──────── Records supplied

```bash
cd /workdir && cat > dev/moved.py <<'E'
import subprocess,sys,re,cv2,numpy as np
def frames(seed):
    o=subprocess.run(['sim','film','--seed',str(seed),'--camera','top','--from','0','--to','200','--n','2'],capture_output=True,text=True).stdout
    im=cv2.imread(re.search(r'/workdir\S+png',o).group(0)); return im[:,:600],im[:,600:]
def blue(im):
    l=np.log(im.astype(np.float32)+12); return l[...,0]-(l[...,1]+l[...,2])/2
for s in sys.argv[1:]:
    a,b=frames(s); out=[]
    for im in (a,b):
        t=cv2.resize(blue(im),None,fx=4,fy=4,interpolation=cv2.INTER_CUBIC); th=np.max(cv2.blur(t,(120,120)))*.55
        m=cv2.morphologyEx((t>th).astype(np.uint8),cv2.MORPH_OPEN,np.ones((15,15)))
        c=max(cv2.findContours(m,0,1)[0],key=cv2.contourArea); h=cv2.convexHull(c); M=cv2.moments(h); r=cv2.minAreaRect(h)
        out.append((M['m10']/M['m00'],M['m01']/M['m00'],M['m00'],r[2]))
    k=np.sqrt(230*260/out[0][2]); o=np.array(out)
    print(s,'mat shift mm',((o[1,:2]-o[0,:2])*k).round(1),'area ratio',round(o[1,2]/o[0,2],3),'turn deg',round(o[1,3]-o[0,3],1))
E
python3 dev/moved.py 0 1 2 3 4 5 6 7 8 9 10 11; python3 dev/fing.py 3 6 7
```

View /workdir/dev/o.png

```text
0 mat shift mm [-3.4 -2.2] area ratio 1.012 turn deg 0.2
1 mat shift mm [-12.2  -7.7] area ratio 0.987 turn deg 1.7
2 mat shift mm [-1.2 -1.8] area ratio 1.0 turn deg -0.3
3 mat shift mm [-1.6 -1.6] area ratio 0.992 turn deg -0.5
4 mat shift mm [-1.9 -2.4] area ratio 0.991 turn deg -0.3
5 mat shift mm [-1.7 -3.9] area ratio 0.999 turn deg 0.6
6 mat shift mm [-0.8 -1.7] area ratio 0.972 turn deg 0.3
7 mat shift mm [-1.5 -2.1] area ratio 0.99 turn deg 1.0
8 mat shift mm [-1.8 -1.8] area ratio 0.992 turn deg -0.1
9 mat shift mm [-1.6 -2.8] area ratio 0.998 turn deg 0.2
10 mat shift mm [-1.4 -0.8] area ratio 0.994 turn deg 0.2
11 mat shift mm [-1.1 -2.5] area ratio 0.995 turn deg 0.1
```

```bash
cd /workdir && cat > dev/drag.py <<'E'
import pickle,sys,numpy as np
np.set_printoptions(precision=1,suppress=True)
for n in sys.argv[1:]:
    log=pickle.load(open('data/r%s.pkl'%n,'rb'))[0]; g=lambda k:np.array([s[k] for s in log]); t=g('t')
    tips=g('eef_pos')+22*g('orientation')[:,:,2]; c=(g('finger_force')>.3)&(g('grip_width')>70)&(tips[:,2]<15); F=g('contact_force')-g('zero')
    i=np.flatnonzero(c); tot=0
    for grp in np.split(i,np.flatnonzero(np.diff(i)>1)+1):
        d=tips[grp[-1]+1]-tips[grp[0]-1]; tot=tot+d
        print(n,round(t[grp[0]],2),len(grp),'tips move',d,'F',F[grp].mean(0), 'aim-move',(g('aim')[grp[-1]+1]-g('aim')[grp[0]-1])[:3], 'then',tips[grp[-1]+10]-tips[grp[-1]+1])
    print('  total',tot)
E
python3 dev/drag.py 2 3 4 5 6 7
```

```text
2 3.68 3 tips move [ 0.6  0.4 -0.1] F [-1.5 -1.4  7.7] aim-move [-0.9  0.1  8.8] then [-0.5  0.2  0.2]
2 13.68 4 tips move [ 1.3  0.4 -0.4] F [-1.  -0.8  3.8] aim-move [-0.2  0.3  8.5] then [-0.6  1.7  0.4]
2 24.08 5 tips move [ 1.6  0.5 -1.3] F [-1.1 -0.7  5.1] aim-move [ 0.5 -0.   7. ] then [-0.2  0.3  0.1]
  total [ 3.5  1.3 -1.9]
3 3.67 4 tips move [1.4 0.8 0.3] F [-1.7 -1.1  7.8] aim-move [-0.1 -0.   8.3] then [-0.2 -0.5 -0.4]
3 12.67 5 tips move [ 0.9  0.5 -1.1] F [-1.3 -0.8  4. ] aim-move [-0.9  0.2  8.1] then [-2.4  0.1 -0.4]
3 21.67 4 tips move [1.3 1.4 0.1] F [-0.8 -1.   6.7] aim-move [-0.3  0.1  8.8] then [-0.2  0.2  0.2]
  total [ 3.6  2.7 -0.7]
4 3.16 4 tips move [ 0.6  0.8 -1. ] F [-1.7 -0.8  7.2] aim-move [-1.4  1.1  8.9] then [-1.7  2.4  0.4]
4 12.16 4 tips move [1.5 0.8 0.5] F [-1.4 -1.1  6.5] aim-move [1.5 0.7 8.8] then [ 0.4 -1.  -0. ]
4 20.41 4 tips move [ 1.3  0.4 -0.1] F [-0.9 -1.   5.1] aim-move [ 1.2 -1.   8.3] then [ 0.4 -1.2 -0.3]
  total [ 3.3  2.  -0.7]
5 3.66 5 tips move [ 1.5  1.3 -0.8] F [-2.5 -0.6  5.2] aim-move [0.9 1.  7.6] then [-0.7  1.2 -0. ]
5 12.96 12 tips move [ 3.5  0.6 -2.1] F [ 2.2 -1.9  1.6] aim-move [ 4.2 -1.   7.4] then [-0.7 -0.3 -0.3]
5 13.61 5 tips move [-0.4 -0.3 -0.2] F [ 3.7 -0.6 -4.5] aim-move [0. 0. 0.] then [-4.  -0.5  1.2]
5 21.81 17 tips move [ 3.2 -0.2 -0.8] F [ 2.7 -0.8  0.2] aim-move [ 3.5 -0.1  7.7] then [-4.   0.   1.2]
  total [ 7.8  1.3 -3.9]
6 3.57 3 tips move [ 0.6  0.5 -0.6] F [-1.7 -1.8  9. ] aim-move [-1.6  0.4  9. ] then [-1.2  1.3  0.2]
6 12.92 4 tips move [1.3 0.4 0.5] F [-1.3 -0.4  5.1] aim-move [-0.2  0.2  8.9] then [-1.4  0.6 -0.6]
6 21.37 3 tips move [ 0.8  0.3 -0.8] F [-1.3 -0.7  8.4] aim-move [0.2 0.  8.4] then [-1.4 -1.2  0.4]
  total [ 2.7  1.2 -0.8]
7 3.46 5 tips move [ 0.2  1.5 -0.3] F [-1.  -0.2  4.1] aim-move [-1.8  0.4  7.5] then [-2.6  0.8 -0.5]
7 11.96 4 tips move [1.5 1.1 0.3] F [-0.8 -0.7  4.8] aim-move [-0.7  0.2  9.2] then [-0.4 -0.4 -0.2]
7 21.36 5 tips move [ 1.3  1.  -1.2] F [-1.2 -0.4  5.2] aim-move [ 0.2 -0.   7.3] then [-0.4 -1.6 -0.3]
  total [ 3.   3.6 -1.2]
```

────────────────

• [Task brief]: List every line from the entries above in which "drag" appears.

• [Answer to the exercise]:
cd /workdir && cat > dev/drag.py <<'E'
python3 dev/drag.py 2 3 4 5 6 7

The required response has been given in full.